Ce qui conforte mon opinion: que les missions de transport ad hoc de charges dépassant les capacités de l’hélicoptère lourd ne représentent qu’un marché excessivement limité, d’autant plus limité que l’avion propose à très bas coûts des charges marchandes dépassant 135 tonnes (sur 9000 kilomètres!) et/ou des volumes suffisants pour des pièces aussi encombrantes que des élements de fuselage de gros porteur (cf 747-8/Beluga/Antonov).
En matière de potentiel messageries, la réponse est simple. Imaginez vous FEDEX ou UPS annonçant à Apple que les 250.000 Iphone11 promis pour Noel n’arriveront qu’après Noel, avec une semaine de retard, à cause du vent sur l’Arabie? Non? La cause est entendue: toute la logistique d’aujourd’hui repose sur le just in time. Pas forcément rapide, mais toujours à l’heure promise. Et là le dirigeable aura toujours de gros problèmes. Ajoutons, pour faire bonne mesure, qu’il est hors de question pour un gros logisticien d’entretenir une plaque tournante spécifique pour chaque mode qu’il met en oeuvre, et de trier les “colis dirigeable” séparément des “colis air cargo” qui formeront toujours l’essentiel de ses volumes. L’ennui, c’est que les opérations aériennes des dirigeables sont quasiment incompatibles avec celles d’un aéroport…
Pour le transport de passagers je pense qu’il n’y a plus aucune bourgade au monde ne disposant pas encore d’une piste susceptible d’accueillir au moins un Twin Otter ou similaire. pour un vol vers un aéroport d’où il y aura, en une, deux, trois ou quatre étapes, des correspondances vers le reste du monde, atteint endéans trois jours.
Alors, quel potentiel pour un dirigeable? Nul! Hors les circuits sightseeing de trente minutes avec quinze pekins à bord…

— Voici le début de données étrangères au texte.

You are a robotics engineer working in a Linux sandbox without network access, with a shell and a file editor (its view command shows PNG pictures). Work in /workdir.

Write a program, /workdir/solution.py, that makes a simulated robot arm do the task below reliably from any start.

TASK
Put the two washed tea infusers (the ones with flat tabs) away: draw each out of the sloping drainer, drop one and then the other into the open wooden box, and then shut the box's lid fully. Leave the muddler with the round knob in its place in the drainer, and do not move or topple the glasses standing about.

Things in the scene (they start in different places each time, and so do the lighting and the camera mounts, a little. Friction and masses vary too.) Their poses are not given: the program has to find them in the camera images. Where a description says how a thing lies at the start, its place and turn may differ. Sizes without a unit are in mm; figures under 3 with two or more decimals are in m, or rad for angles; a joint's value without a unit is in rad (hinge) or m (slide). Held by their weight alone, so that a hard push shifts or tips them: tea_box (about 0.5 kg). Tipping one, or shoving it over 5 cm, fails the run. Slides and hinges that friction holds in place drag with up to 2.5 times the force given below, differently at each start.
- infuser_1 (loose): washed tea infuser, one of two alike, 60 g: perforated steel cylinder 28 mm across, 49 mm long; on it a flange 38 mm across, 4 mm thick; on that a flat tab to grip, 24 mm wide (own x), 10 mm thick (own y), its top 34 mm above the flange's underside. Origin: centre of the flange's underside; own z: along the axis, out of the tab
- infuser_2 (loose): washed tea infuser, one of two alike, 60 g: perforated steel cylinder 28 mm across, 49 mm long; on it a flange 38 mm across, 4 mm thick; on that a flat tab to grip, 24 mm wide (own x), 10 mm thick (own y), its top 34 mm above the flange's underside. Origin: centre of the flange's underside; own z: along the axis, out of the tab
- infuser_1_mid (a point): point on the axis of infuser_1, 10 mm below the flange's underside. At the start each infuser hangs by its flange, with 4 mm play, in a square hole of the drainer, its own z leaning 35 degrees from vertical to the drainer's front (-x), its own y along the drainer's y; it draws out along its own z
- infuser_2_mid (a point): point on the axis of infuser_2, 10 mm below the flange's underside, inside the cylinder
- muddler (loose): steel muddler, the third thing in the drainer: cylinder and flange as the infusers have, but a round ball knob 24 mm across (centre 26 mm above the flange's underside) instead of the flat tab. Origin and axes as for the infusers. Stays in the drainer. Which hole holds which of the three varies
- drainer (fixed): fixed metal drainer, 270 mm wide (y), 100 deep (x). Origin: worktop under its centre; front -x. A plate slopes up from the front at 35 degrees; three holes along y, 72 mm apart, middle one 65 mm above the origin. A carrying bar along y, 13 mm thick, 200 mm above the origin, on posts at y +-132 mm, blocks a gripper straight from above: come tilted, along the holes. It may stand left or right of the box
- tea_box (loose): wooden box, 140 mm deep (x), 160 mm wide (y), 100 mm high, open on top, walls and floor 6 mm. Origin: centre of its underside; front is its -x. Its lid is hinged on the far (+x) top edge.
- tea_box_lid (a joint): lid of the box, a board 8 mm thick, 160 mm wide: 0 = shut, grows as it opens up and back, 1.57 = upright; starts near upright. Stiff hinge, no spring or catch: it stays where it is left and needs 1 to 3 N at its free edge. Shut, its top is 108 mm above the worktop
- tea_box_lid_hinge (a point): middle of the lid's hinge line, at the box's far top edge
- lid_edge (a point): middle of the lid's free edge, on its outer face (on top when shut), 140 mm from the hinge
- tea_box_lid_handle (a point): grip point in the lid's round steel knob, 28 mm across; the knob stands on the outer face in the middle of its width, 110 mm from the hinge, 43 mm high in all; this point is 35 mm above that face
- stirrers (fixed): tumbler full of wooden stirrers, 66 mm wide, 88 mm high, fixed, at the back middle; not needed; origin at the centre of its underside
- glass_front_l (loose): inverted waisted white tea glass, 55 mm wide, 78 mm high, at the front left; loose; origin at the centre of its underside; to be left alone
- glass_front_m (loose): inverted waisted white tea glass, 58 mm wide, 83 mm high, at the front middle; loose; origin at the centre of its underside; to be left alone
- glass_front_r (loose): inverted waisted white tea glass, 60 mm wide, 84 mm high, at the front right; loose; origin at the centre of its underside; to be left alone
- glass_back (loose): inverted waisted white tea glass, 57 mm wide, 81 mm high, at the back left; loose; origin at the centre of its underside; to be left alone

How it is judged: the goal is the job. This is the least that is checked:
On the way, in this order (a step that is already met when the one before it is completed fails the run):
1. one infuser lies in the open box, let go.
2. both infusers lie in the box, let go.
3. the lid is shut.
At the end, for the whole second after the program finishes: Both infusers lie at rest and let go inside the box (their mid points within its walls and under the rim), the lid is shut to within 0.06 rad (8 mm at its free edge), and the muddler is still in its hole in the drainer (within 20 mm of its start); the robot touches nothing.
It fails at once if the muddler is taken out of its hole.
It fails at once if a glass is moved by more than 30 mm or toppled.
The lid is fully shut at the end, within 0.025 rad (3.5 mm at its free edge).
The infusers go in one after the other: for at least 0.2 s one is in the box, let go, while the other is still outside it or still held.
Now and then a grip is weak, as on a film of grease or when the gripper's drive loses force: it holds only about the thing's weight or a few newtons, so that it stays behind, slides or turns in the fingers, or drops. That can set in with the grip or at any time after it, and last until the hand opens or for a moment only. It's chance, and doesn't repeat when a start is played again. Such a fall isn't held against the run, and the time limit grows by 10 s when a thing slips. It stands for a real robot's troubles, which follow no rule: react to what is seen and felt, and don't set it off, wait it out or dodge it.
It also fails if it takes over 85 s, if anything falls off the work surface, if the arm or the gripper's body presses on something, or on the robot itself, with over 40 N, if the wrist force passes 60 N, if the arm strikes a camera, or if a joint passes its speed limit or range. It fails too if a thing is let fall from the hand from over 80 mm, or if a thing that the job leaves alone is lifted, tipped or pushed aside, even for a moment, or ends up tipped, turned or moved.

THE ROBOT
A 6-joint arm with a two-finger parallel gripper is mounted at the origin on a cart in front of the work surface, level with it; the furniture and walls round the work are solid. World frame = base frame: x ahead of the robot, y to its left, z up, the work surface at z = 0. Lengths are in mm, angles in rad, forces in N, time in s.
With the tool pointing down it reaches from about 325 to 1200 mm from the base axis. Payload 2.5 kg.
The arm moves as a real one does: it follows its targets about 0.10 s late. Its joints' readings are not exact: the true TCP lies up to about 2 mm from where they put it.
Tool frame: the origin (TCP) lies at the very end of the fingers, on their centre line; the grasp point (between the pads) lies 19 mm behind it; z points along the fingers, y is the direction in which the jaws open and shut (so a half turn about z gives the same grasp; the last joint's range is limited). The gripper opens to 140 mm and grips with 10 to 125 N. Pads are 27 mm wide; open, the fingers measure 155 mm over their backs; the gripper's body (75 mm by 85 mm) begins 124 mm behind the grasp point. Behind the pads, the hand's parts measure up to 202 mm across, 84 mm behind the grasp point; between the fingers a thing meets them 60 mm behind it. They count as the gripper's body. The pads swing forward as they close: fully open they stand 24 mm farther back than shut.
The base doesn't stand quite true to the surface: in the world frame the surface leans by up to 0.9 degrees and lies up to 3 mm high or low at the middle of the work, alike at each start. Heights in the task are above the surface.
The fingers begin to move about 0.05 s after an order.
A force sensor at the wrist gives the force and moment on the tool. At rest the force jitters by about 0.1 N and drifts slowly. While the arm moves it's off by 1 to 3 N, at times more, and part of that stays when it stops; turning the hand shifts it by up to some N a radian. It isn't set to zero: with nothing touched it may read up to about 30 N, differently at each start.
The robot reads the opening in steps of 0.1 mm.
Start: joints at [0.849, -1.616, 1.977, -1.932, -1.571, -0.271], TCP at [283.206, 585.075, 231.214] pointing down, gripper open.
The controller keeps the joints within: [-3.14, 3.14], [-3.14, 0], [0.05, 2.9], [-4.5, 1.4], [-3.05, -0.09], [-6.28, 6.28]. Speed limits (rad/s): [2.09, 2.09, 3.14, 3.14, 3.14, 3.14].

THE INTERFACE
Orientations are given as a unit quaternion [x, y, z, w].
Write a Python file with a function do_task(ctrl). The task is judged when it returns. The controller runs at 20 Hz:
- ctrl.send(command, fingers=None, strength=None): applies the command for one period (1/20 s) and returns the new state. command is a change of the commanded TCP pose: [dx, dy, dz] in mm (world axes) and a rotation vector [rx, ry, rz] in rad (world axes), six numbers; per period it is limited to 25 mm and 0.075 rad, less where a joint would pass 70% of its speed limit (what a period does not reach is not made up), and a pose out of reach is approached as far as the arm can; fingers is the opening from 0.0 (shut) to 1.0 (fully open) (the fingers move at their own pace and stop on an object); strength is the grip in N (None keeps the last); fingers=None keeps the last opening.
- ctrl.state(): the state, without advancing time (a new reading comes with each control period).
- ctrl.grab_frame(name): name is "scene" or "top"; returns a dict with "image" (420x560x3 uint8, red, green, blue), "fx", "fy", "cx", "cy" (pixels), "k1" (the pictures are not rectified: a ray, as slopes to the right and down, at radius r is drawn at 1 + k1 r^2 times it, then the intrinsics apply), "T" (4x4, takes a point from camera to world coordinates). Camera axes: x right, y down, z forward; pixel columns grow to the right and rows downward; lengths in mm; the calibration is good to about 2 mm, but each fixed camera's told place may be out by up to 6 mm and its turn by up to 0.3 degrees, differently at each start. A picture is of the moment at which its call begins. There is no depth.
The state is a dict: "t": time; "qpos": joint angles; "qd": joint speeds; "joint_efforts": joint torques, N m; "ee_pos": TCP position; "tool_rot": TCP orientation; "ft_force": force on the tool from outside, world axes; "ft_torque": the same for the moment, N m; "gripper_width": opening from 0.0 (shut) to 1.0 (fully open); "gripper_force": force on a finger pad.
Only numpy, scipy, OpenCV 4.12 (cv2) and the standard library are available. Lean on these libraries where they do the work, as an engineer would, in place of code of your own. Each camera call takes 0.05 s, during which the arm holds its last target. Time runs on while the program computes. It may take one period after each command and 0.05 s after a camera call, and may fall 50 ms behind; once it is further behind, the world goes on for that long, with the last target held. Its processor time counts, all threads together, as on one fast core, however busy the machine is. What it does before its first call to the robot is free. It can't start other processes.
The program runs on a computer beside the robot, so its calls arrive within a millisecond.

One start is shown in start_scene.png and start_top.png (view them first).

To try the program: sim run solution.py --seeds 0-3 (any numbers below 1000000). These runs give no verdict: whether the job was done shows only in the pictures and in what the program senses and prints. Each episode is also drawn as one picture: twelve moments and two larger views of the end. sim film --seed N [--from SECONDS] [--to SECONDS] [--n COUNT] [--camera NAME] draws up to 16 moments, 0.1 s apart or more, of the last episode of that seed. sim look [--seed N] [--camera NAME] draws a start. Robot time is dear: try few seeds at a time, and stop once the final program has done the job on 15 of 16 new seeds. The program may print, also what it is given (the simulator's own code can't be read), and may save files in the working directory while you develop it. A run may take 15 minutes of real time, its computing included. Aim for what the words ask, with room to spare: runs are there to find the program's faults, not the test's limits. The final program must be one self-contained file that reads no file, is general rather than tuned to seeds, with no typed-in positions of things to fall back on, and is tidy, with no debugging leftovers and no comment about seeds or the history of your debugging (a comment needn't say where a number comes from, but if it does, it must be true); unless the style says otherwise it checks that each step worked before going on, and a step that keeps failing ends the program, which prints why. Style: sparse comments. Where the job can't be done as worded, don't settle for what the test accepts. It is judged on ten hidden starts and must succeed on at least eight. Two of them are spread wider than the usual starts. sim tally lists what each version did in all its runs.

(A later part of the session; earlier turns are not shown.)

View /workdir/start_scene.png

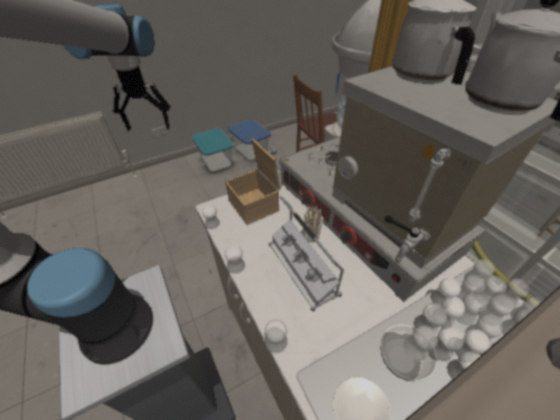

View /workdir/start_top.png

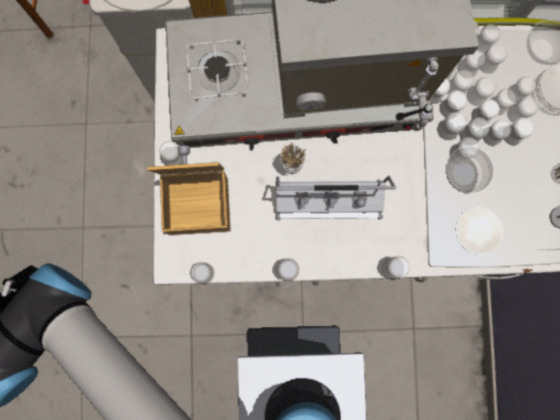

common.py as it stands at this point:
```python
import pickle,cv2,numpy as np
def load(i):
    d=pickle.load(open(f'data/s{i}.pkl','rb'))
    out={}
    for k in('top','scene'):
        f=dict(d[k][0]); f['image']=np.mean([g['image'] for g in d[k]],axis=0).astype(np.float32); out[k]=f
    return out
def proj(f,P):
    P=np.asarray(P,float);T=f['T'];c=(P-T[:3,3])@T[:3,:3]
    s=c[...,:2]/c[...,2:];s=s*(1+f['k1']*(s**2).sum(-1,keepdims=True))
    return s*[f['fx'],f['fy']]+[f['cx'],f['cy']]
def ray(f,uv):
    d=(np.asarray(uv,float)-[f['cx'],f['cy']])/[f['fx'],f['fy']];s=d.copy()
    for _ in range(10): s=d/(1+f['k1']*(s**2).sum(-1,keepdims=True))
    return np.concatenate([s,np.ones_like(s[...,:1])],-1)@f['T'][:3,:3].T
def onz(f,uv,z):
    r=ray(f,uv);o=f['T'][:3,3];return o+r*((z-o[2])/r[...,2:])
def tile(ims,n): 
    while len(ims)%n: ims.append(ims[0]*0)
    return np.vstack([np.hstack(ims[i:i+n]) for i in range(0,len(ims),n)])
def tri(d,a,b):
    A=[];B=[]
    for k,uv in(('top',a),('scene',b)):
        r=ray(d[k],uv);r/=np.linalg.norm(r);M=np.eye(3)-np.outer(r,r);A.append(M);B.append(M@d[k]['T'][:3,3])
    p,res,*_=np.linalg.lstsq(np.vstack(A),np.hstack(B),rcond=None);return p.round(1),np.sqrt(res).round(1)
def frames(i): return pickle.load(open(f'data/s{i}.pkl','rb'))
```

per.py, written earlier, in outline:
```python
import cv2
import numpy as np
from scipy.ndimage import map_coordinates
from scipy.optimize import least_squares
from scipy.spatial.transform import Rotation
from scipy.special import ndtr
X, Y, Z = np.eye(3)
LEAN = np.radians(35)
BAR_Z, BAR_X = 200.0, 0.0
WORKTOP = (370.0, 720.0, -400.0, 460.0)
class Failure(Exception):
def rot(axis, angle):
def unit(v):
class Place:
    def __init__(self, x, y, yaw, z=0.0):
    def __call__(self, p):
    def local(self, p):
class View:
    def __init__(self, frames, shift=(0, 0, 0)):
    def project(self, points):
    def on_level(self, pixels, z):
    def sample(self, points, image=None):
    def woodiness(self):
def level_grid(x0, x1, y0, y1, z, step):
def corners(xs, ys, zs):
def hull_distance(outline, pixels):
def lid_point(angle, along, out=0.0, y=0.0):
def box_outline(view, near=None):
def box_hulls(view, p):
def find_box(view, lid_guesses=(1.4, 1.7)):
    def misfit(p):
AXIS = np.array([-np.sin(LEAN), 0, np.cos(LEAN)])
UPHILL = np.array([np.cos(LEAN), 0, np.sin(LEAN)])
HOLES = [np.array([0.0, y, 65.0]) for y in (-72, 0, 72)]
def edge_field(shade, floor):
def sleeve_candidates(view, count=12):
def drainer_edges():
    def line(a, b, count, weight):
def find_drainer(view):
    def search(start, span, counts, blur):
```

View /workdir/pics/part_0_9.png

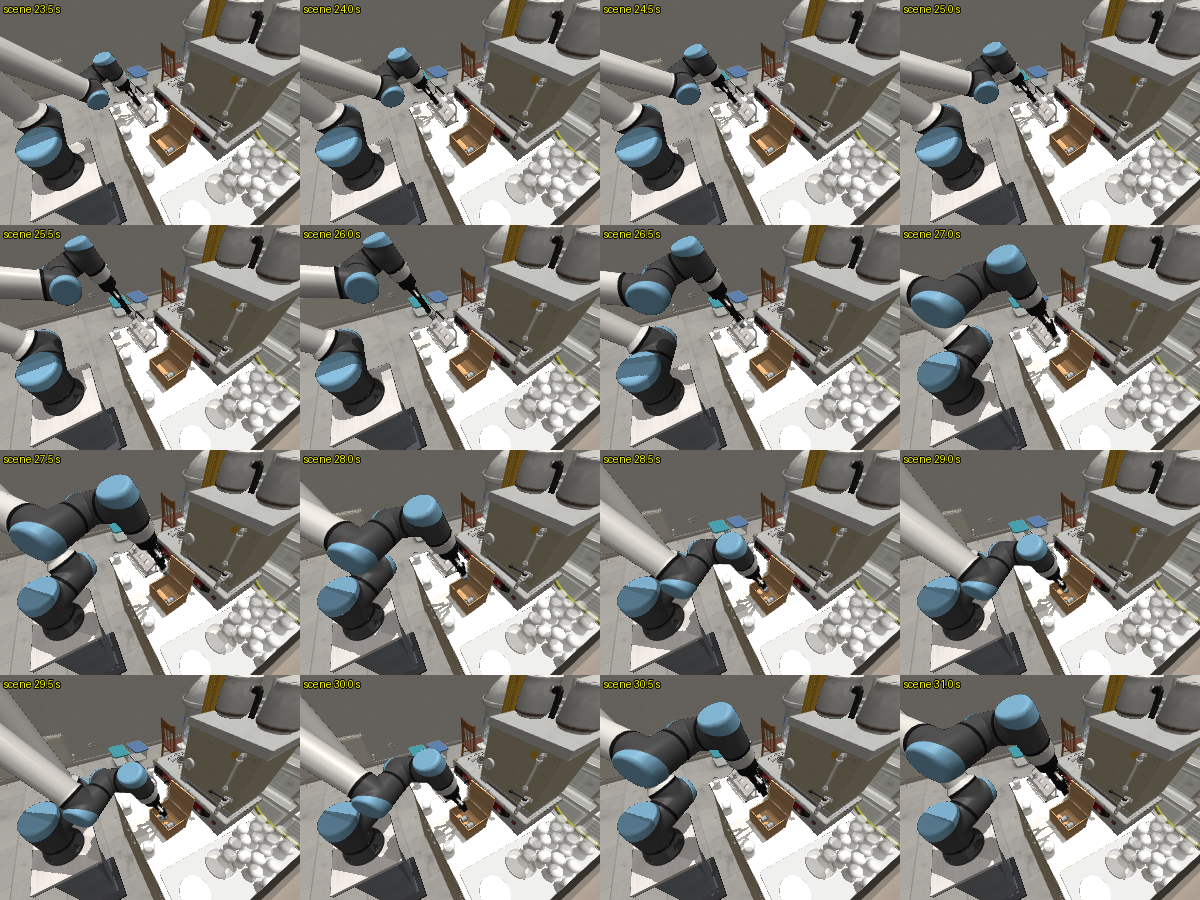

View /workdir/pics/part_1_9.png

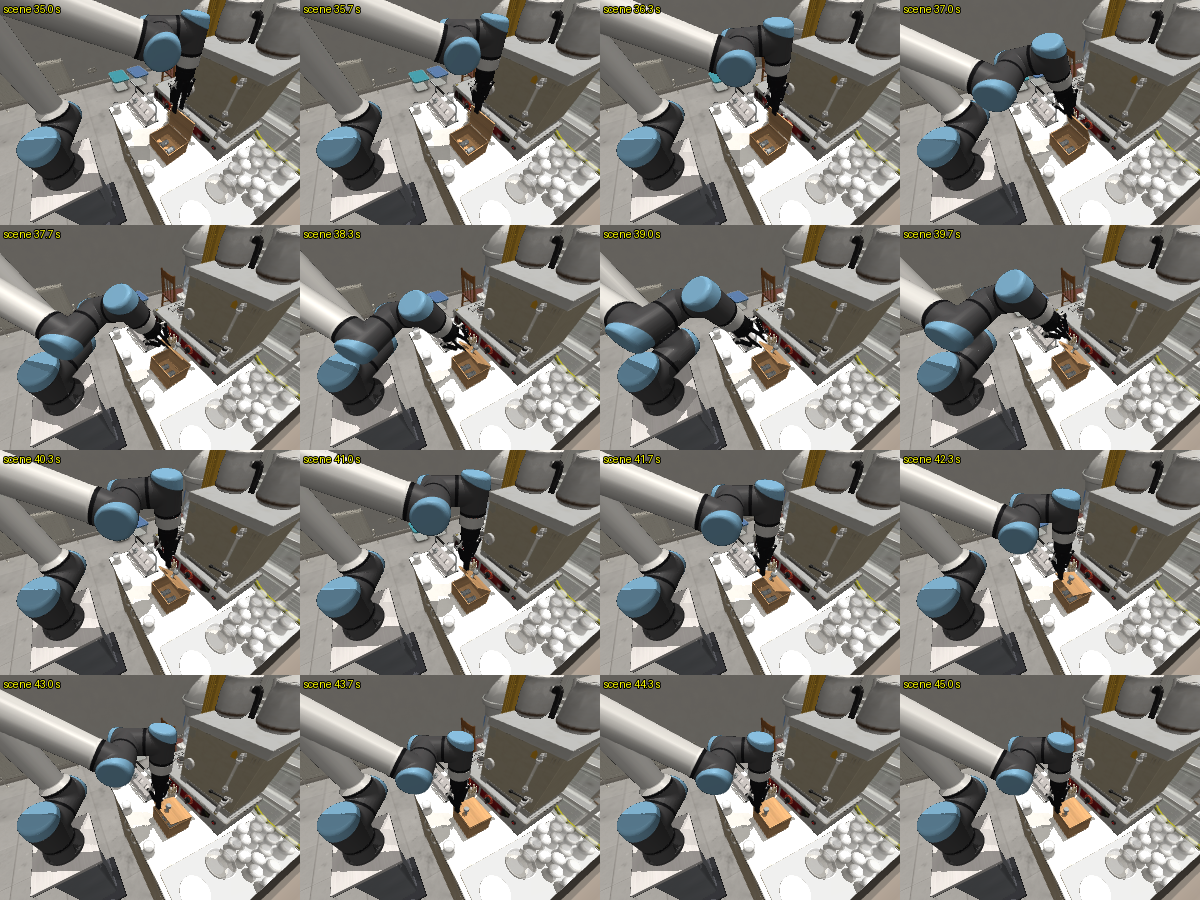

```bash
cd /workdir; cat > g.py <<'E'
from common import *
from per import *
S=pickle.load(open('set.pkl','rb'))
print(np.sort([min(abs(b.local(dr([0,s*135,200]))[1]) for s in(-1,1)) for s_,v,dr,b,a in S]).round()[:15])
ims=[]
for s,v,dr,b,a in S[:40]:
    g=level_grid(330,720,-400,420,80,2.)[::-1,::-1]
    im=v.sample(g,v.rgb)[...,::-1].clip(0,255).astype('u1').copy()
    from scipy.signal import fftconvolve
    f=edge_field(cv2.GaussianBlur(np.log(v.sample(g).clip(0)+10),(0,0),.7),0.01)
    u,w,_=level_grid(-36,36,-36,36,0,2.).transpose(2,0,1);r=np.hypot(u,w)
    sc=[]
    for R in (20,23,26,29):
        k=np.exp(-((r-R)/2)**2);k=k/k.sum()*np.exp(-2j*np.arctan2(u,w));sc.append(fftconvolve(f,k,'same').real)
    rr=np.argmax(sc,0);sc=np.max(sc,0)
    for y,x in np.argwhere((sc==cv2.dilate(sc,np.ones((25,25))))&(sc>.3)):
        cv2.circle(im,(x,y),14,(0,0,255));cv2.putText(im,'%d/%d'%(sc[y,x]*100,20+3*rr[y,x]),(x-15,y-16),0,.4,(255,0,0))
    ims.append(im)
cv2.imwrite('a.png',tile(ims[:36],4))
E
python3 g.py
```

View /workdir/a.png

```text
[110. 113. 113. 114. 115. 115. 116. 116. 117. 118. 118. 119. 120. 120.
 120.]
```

Je concède en revanche qu’il y aura également le potentiel des “blimps”, ces petits dirigeables d’une dizaine de places, pour lesquels WDL a je crois succédé á Goodyear, et qu’on utilise pour flasher des pubs sur leur enveloppe les jours de grandes manifestations sportives ou de grands salons en extérieurs. Quand il fait beau!
Concernant votre proposition, pourquoi pas, mais si la discussion devait s’avérer intéressante, pourquoi ne pas en faire profiter tout le monde?
Rolland
Bonjour, intéressante discussion.
J’en reprends quelques éléments qui concernent de nombreux pays d’Afrique, n’ayant ni route carrossable et ni entretien du réseau existant que ce soit route avec/sans asphalte ou piste aérodrome.
Je verrai bien des dirigeables cargo qui soulageraient sur 200/300km des routes nationales vétustes où il faut plus d’une dizaine d’heure pour relier des ports économiques depuis les lieux de production.
Les points positifs sont :
– rapidité -3h
– pas besoin d’infrastructures car décollage vertical
– moins de consommation qu’un hélicoptère ou camions (selon rapport conso/tonnage)
– etc.
Reste à voir l’amortissement CAPEX, car OPEX c’est entendu.